Wer persönlich wählen ging, musste am Sonntag immer wieder Schlange stehen: In einem Wahllokal in Kaulsdorf dauerte es am Vormittag bis zu 20 Minuten, bis man zur Urne gehen konnte. Auch in Friedrichshain, Kreuzberg, Prenzlauer Berg, Pankow oder Marzahn gab es laut „Tagesspiegel“ volle Wahllokale. 

Regierungschef Michael Müller (SPD) gab seine Stimme in Tempelhof ab. Auch Spitzenkandidaten wie Frank Henkel (CDU), Sebastian Czaja (FDP), Georg Pazderski (AfD) und Antje Kapek (Grüne) wählten bis zum frühen Nachmittag.

Alle Meinungsumfragen sahen Müllers SPD trotz starker Verluste vorn. Eine Fortsetzung der Koalition mit der ebenfalls schwächer werdenden CDU wird demnach aber voraussichtlich nicht möglich sein. Nach den Umfragen wird es keine Mehrheit für irgendeine Zweierkoalition geben.
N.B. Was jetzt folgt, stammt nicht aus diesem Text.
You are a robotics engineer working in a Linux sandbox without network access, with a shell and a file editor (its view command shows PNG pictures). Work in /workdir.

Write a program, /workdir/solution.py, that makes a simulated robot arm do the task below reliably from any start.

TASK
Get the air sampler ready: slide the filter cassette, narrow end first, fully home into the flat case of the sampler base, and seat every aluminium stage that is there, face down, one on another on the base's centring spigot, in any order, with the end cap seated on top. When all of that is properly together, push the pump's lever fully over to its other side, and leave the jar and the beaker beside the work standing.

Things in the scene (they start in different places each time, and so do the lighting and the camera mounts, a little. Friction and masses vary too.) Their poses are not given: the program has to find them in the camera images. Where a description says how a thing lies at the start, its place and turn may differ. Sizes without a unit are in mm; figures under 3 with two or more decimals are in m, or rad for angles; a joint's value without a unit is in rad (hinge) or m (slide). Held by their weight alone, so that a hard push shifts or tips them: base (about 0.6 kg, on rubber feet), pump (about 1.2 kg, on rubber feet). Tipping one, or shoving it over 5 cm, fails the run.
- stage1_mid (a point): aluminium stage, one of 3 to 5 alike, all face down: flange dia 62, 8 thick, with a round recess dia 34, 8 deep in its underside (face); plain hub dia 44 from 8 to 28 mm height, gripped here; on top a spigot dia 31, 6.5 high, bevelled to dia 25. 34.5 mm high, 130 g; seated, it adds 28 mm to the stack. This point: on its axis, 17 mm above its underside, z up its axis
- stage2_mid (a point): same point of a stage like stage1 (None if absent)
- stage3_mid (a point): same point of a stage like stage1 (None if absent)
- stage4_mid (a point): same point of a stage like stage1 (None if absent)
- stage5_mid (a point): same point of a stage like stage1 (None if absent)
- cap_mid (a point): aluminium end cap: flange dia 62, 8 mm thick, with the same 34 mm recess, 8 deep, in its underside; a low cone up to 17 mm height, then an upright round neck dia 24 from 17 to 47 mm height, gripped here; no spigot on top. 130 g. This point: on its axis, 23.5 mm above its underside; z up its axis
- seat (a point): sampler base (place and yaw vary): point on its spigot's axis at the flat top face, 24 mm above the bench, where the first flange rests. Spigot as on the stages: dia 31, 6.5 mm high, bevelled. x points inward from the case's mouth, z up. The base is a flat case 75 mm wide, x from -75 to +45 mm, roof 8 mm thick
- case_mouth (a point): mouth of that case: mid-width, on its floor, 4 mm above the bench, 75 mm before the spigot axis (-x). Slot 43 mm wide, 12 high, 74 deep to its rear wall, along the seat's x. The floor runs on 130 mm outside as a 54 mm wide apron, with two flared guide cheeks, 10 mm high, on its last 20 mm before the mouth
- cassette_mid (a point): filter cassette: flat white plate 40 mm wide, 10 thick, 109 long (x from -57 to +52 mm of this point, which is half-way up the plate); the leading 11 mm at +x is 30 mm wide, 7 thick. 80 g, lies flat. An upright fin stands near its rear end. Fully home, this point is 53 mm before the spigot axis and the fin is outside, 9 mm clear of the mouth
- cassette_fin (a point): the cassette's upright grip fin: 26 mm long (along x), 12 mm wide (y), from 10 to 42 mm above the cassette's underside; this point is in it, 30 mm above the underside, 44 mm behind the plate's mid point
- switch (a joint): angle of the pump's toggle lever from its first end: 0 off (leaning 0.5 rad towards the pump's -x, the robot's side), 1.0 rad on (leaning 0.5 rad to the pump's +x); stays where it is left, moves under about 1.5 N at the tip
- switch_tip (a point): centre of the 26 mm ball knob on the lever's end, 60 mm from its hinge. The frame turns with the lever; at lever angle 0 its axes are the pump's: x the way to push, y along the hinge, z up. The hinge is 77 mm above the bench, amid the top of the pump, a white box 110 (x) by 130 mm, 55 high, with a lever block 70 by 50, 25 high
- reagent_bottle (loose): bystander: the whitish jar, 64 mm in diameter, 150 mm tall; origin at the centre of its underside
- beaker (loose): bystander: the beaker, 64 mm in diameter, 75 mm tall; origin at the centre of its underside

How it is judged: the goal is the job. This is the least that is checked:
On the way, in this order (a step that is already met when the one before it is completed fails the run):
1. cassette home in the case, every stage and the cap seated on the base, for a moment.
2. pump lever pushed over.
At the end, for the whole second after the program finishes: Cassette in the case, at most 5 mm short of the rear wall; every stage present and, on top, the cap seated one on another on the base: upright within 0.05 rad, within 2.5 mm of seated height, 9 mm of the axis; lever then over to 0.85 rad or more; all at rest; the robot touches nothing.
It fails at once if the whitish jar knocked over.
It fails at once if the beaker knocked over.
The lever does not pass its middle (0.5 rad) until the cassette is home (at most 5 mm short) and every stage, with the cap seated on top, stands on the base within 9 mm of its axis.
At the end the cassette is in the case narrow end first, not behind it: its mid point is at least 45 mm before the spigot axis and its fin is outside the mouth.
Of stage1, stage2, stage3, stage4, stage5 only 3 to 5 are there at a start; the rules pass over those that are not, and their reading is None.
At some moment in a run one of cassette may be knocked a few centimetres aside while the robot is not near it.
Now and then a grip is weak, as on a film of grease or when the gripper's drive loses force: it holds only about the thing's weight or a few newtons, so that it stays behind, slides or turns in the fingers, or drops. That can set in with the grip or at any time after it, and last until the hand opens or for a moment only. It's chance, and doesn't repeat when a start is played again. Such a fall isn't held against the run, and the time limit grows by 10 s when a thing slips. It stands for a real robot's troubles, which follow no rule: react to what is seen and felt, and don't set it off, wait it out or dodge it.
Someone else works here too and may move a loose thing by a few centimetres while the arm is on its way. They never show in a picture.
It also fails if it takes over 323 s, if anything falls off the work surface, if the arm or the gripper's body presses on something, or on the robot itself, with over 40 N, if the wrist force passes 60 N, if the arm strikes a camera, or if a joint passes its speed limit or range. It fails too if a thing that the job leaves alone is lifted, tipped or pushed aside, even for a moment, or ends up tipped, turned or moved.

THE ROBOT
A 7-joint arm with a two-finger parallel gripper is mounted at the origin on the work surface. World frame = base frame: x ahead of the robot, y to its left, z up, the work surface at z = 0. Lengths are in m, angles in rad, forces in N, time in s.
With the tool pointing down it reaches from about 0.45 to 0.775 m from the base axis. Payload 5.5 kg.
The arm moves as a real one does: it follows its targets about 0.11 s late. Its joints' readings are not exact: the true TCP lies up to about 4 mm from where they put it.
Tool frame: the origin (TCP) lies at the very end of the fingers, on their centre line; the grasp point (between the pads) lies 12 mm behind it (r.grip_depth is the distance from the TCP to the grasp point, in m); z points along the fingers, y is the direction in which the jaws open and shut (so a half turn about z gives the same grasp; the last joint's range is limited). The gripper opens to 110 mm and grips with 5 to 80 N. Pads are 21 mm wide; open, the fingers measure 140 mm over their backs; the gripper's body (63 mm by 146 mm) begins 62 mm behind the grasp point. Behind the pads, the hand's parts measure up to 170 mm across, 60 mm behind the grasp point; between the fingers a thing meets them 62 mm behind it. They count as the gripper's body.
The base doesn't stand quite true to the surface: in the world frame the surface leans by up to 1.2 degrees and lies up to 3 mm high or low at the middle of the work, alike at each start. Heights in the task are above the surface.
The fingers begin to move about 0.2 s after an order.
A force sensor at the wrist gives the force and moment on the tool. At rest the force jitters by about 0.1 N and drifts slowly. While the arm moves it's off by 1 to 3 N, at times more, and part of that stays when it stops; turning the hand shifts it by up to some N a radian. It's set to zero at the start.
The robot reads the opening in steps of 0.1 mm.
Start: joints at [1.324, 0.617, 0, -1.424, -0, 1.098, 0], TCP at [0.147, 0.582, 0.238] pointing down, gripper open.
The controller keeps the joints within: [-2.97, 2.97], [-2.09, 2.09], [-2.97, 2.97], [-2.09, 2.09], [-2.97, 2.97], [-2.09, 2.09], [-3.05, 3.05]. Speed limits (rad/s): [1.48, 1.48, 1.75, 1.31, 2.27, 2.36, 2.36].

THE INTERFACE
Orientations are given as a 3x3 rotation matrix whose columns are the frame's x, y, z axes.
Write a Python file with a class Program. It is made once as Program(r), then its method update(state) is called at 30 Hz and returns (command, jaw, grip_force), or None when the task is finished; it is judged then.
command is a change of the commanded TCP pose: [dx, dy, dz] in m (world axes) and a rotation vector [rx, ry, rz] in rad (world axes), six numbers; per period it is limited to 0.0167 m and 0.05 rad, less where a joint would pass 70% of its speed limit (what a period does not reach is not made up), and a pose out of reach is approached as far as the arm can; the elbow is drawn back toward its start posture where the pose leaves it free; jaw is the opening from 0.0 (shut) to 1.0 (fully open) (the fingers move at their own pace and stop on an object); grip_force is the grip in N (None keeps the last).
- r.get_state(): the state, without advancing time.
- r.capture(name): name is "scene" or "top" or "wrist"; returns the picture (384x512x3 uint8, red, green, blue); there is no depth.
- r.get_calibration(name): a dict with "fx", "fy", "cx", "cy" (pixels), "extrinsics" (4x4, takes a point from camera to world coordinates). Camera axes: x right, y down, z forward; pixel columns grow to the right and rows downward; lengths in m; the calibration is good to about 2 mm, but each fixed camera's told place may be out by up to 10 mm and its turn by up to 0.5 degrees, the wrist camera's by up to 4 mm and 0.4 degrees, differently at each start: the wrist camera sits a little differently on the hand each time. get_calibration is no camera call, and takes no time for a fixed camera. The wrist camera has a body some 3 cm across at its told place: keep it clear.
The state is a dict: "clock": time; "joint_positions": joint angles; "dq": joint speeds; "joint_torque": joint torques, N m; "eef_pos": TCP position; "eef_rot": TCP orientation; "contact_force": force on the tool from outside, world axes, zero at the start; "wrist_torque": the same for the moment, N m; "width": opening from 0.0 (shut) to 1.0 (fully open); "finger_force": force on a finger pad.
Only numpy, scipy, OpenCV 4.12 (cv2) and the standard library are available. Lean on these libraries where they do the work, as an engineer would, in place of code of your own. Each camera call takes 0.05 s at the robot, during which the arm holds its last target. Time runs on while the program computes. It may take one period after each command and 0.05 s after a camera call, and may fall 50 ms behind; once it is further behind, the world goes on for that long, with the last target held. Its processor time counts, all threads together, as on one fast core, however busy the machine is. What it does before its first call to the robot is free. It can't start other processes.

Prognose: AfD mit zweistelligen Werten

Stattdessen könnte das bundesweit erste rot-grün-rote Bündnis unter Führung der SPD gebildet werden. Die AfD wird voraussichtlich mit zweistelligen Werten in das Landesparlament einziehen. Die Piratenpartei, die vor fünf Jahren bundesweit erstmals in ein Landesparlament eingezogen war, wird nun voraussichtlich wieder rausfliegen. Dagegen könnte der momentan nicht im Abgeordnetenhaus vertretenen FDP die Rückkehr gelingen.

Die Wahlbeteiligung lag 2011 bei 60,2 Prozent. Damals landete die SPD mit 28,3 Prozent vor der CDU, die 23,3 Prozent holte. Die Grünen kamen auf 17,6 Prozent, die Linken auf 11,7 Prozent. Die Piratenpartei erreichte 8,9 Prozent.